Blockchains are incredibly popular nowadays. But
what is a blockchain? How
do they work, what problems do they solve and how can they be used?
As the name indicates, a blockchain is a chain of blocks
that contains information. This
technique was originally described in 1991 by a group of researchers and was
originally intended
to timestamp digital documents so that it’s not possible to backdate them or tamper with them. Almost
like a notary. However, it went mostly unused until it was adapted by Satoshi Nakamoto in 2009 to create
the digital cryptocurrency Bitcoin. A
blockchain is a distributed ledger that is completely open to anyone. They
have an interesting property, once some data has been recorded inside a
blockchain, it
becomes very difficult to change it.
So
how does that work? Well,
let’s take a closer look at a block. Each
block contains some data, the hash of the block, and the hash of the previous
block. The
data that is stored inside a block depends on the type of blockchain. The Bitcoin blockchain for example stores the details
about a transaction here, such as
the sender, receiver, and amount of coins. A
block also has a hash. You
can compare a hash to a fingerprint. It
identifies a block and all of its contents and it's always unique, just like a
fingerprint. Once
a block is created, its hash is calculated. Changing
something inside the block will cause the hash to change. So
in other words: hashes are very useful when you want to detect changes to
blocks. If
the fingerprint of a block changes, it no longer is the same block. The
third element inside each block is the hash of the previous block. This
effectively creates a chain of blocks and it’s this technique that makes a
blockchain so
secure.
Computers these days are very fast and can calculate
hundreds of thousands of hashes per
second.
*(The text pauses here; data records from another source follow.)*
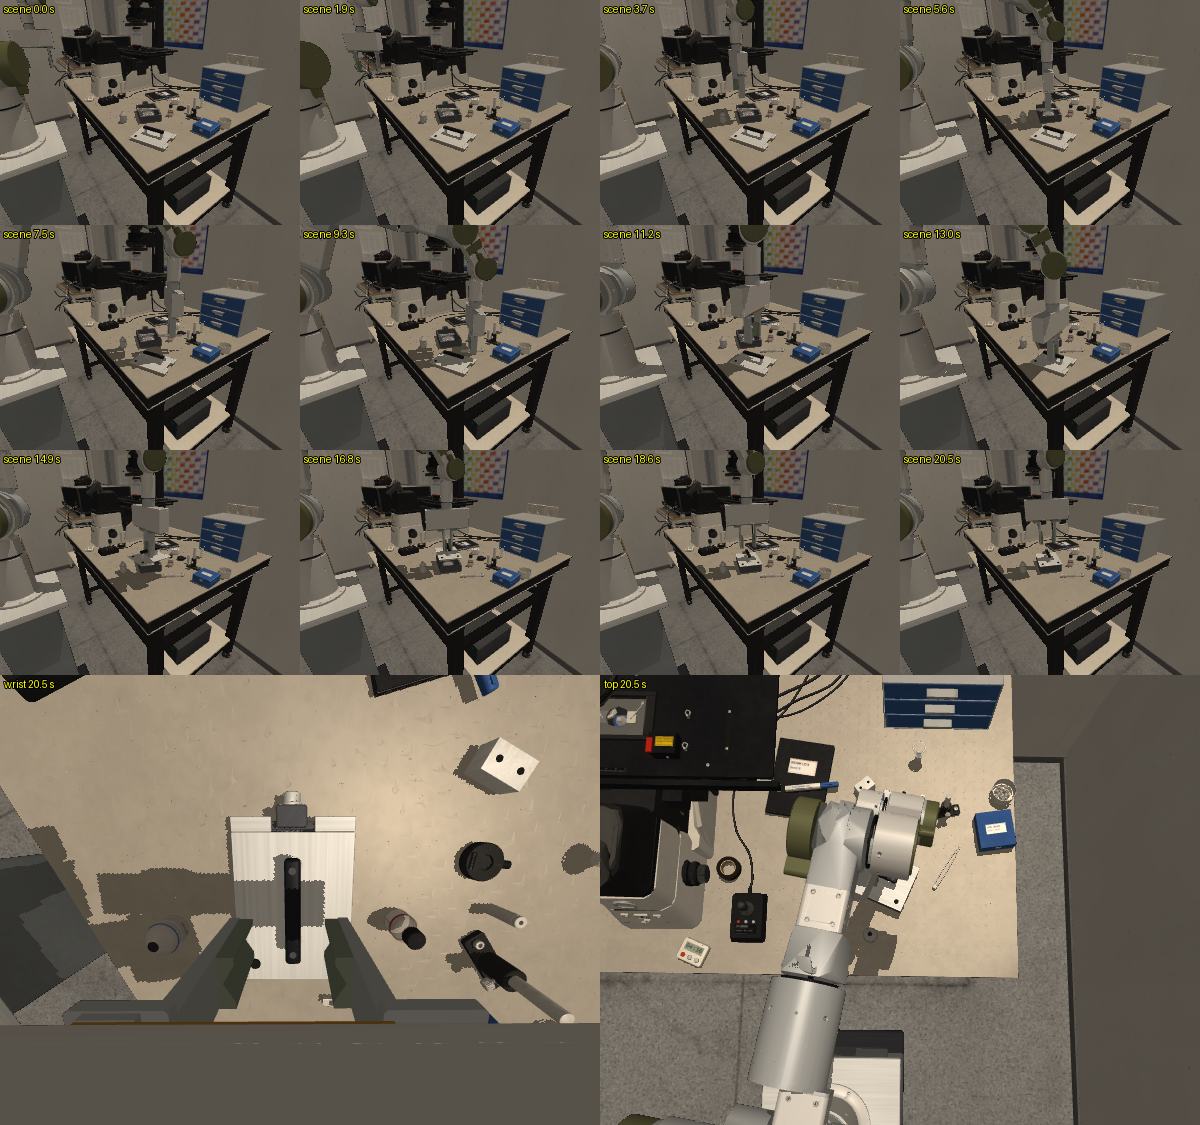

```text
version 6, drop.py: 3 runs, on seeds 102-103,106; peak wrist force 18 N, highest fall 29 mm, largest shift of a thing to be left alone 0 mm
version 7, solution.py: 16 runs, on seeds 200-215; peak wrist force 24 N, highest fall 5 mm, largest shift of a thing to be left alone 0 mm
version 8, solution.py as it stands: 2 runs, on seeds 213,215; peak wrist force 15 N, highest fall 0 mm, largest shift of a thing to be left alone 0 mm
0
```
You
could effectively tamper with a block and recalculate all the hashes of other
blocks to
make your blockchain valid again. So
to mitigate this, blockchains have something called proof-of-work. It's
a mechanism that slows down the creation of new blocks. In
Bitcoins case: it takes about 10 minutes to calculate the required
proof-of-work and add
a new block to the chain. This
mechanism makes it very hard to tamper with the blocks because if you tamper
with 1
block, you'll need to recalculate the proof-of-work for all the following
blocks. So
the security of a blockchain comes from its creative use of hashing and the
proof-of-work mechanism. But
there is one more way that blockchains secure themselves and that's by being
distributed. Instead
of using a central entity to manage the chain, blockchains use a peer-to-peer network
and anyone is allowed to join. When
someone joins this network, he gets a full copy of the blockchain. The
node can use this to verify that everything is still in order.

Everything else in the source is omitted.